Nato di buona famiglia, di quella borghesia bolognese che tanto spesso ha poi preso in giro nei suoi testi, i suoi esordi sono nelle aule universitarie e all’Osteria delle Dame. Voce, testi poetici e arguti, finger picking alla chitarra. È Guccini a portarlo alla Emi nel 1972, per pubblicare Aspettando Godot. Il vero successo però è del 1976, con Ho visto anche degli zingari felici. Disco che nasce con un primato: fu registrato con le canzoni unite una dopo l’altra, in un unicum che non si interrompe mai. Per farlo, Lolli chiese e ottenne dalla Emi una serie di eccezioni, su scelte stilistiche e sul prezzo, politico, di 3.500 lire.

All’interno brani che sembravano perfetti per i mesi che stavano per arrivare: Ho visto anche degli zingari felici, Agosto, che racconta la strage dell’Italicus, Piazza bella piazza, Anna di Francia. Il disco scoppiò nelle radio libere, ma poi un altro successo uguale non venne. Lolli continuò a fare dischi, sempre più in sordina, e nel frattempo prese a insegnare italiano, a lungo al liceo scientifico di Casalecchio, adorato dagli studenti. Il ritorno sulle scene è stato in duo con il chitarrista Paolo Capodacqua, poi con il Parto delle Nuvole Pesanti e con una serie di dischi della orvietana Storie di Note. Negli ultimi anni sempre più spesso i suoi concerti sono nati dal basso, dai suoi tanti fan ed estimatori che letteralmente gli ha fatto da promoter.

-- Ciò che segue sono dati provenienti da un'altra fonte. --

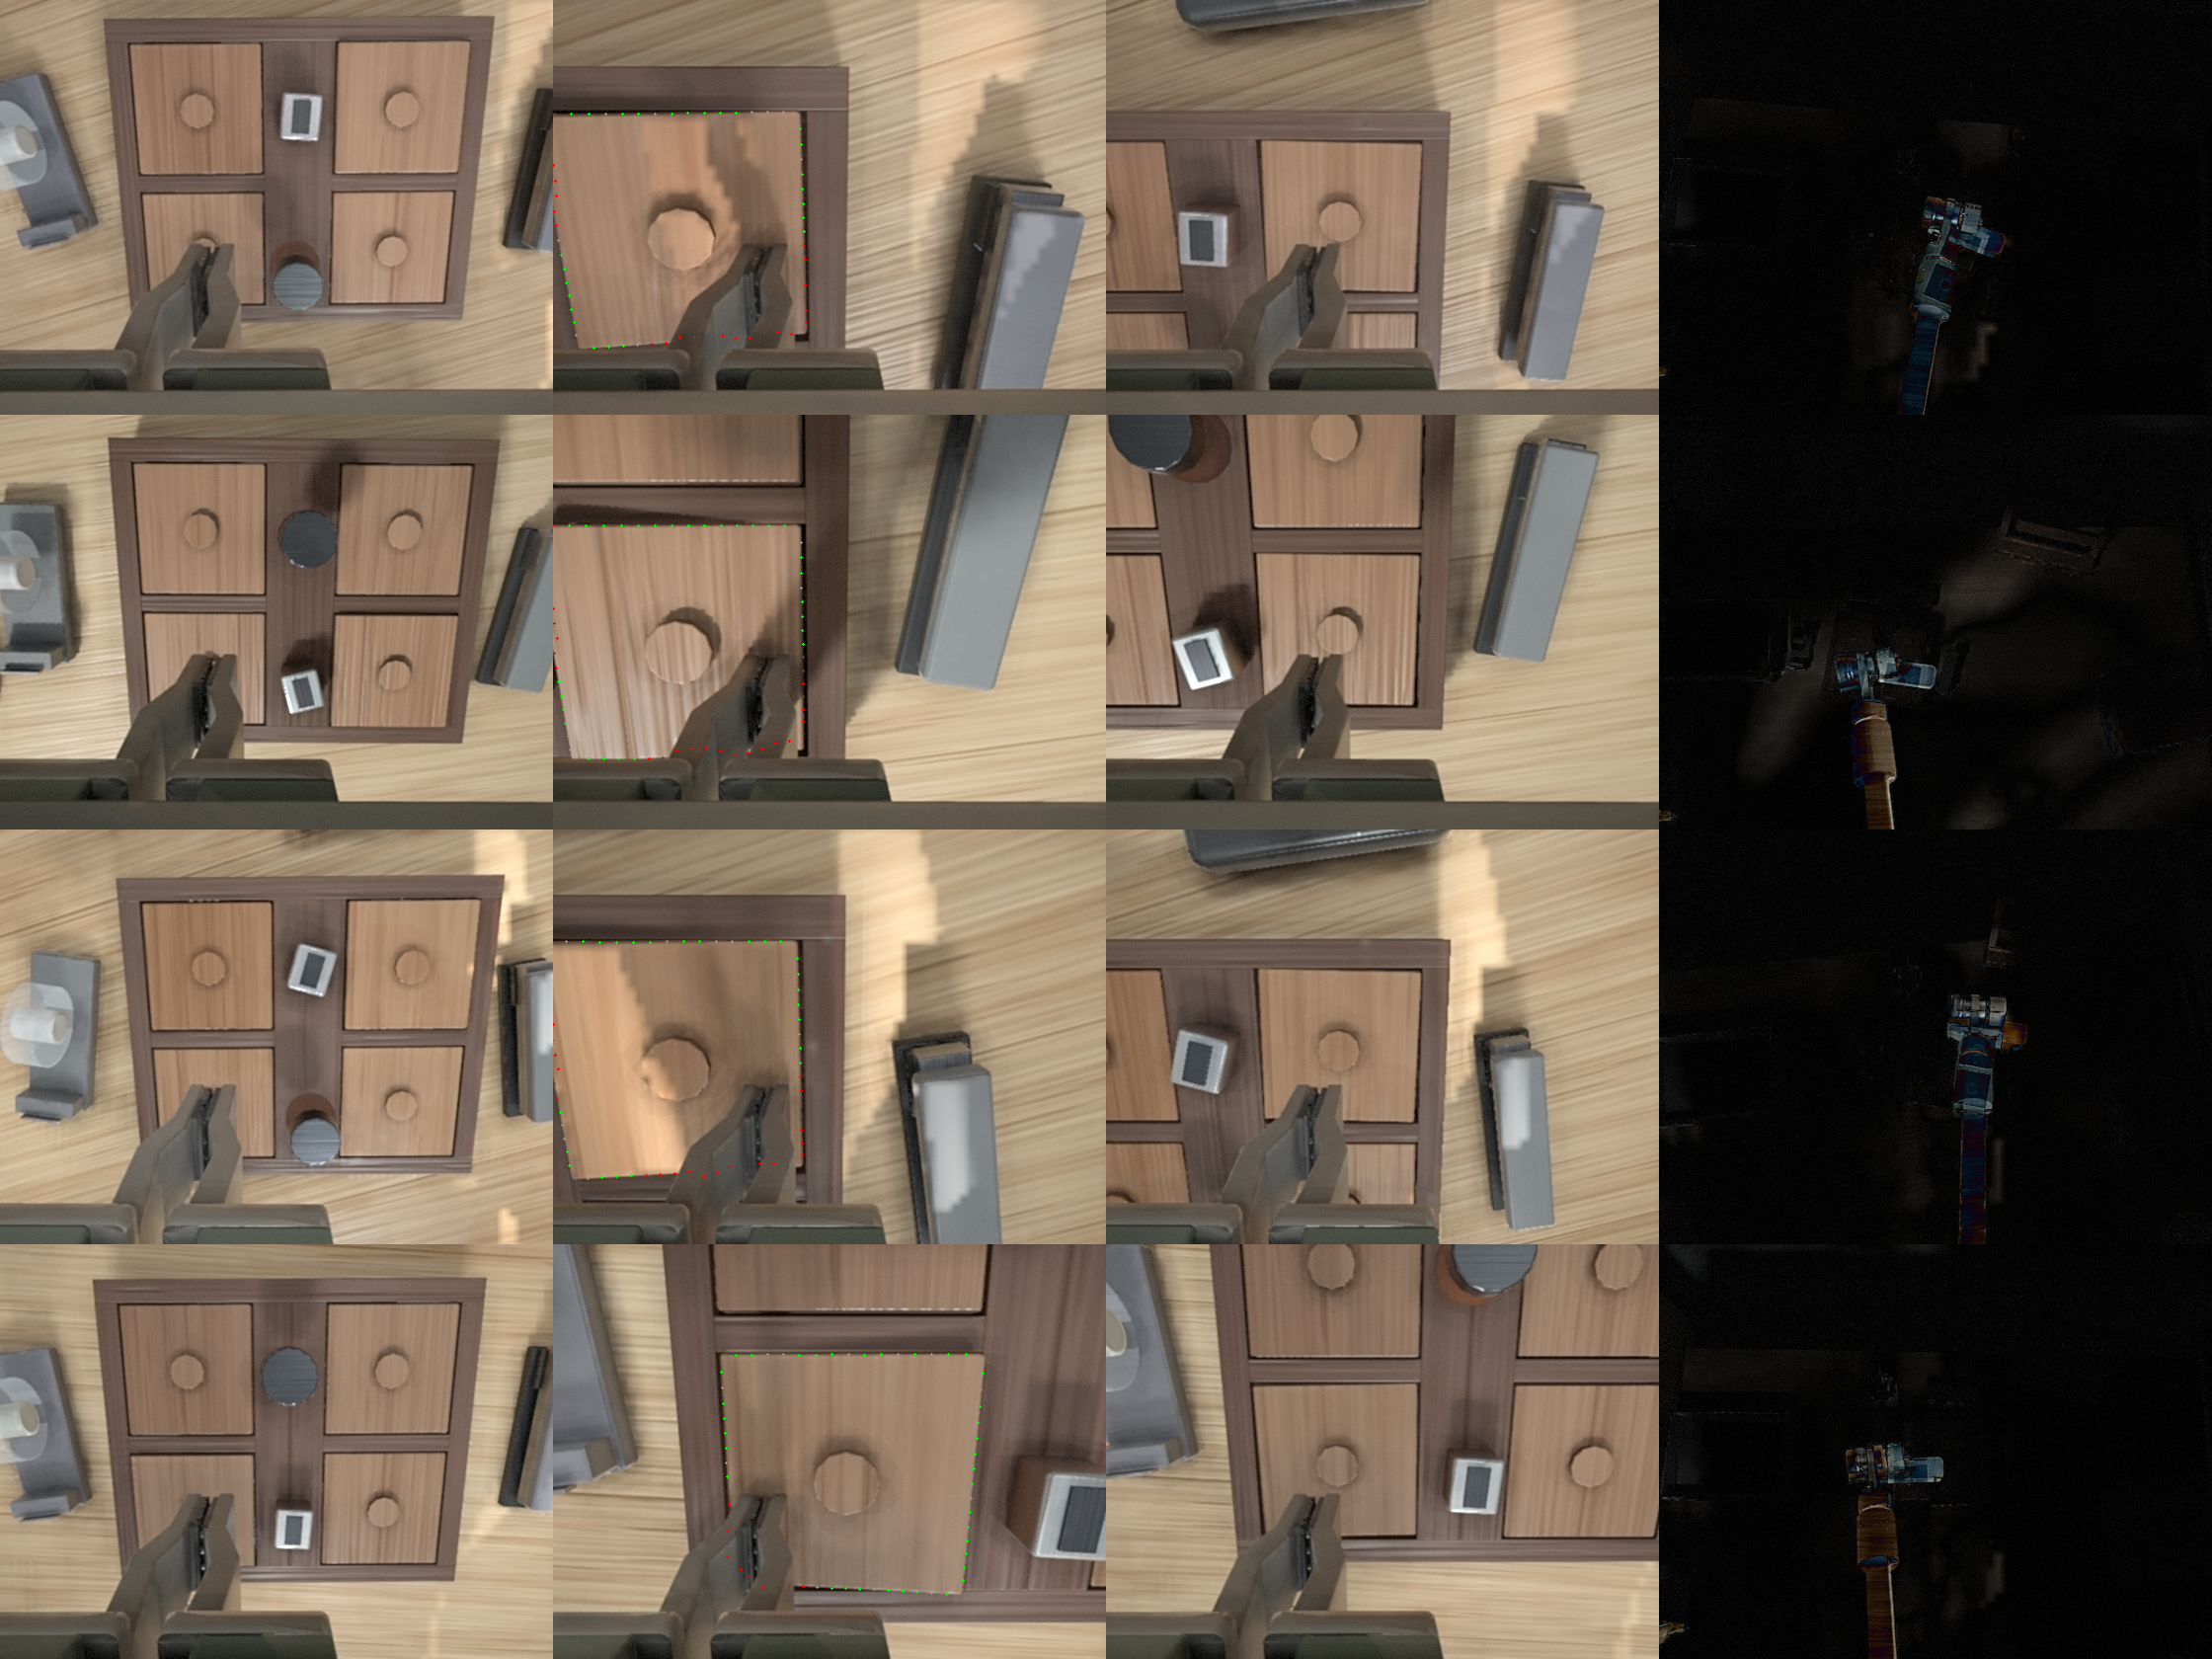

L’ultimo concerto a Bologna al Cinema Galliera, nel 2014. Poi il ritorno in pompa magna al Premio Tenco, dove era stato bandito per decenni, quindi un disco nel 2017, Il grande freddo, che oggi suona come un macabro presentimento. Lolli, che non si è mai spostato dalla sua casa in via Indipendenza, lascia due figli e una moglie amata per tutta la vita, come testimonia Lettere matrimoniali, uno stupendo libro epistolare del 2013. Sulla morte aveva scherzato con La morte della mosca, epitaffio per un insetto e "crack! l’ultimo colpo di ali. Ma fortuna che noi siamo uomini, fortuna che siamo immortali".

In mattinata, sono arrivate anche le condoglianze della presidente dell'Assemblea legislativa regionale, Simonetta Saliera, secondo la quale "la sua scomparsa è motivo di dolore per tutti noi, perché ha rappresentato una generazione di impegno e di passione politica, di attenzione agli aspetti spesso ignorati della società".